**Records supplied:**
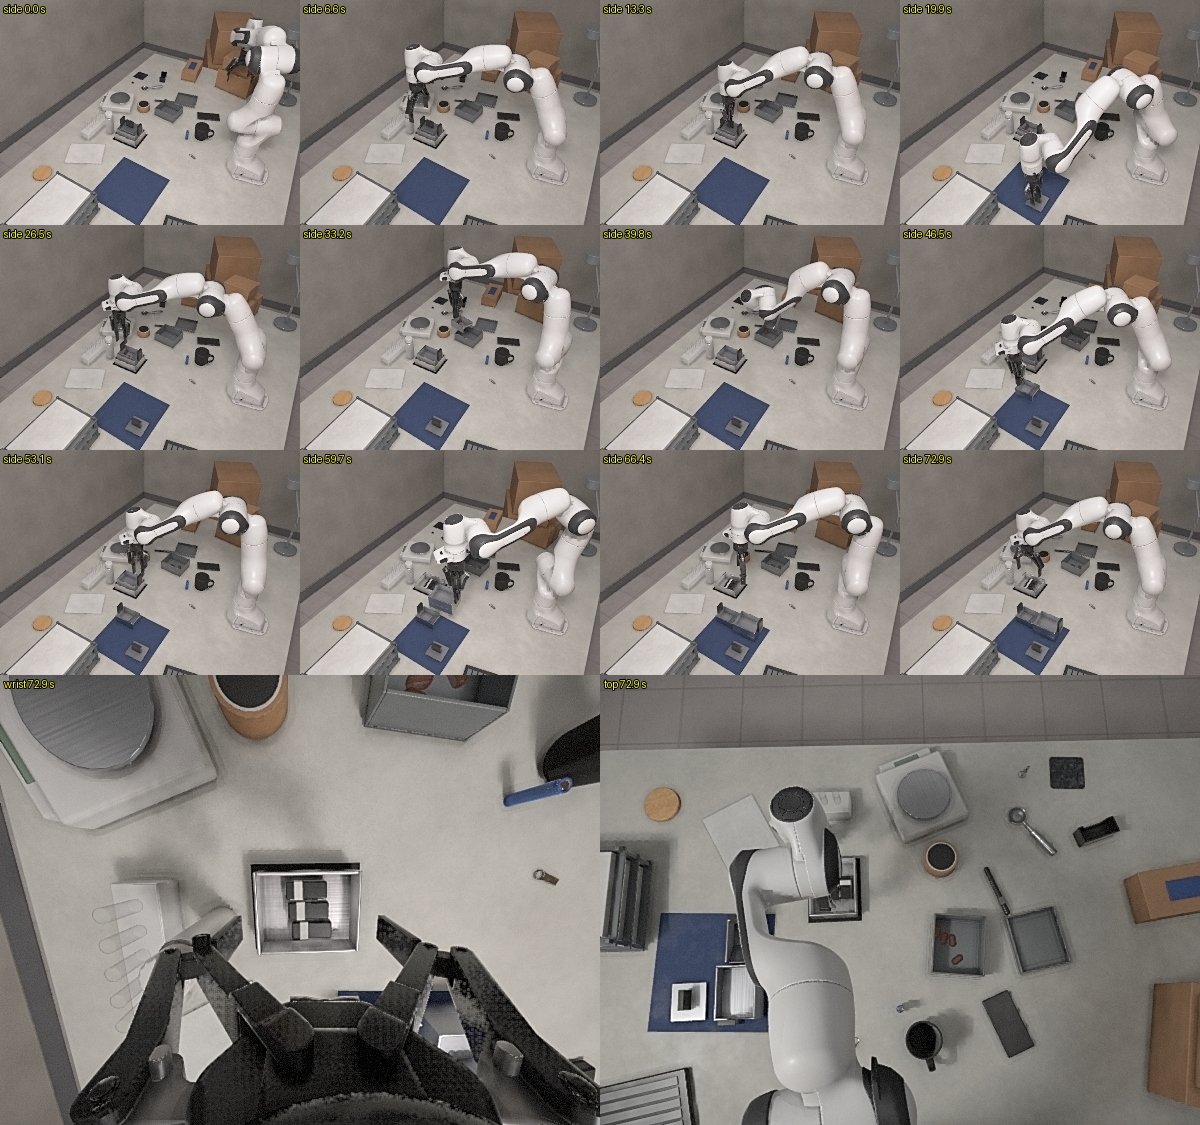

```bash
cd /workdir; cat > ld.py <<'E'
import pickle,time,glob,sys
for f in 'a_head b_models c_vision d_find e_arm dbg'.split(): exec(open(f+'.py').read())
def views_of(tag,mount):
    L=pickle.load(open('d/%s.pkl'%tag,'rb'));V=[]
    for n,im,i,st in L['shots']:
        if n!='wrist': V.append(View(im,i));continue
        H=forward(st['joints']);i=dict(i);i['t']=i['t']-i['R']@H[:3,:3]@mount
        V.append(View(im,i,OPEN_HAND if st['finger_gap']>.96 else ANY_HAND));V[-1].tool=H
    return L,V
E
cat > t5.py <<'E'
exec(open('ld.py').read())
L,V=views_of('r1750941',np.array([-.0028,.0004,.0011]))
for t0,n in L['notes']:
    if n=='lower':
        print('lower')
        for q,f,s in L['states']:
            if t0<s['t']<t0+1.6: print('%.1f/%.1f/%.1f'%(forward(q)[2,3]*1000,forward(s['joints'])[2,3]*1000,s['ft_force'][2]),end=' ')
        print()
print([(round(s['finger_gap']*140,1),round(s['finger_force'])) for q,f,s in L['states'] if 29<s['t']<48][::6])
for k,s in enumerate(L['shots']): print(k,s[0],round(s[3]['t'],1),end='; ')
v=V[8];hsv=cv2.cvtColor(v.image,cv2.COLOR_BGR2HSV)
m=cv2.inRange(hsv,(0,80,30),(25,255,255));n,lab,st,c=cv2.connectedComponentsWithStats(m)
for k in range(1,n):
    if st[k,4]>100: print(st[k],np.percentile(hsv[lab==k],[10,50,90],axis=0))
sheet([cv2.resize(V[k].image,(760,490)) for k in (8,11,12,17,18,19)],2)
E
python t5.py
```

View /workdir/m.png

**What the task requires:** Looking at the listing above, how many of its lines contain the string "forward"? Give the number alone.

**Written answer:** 2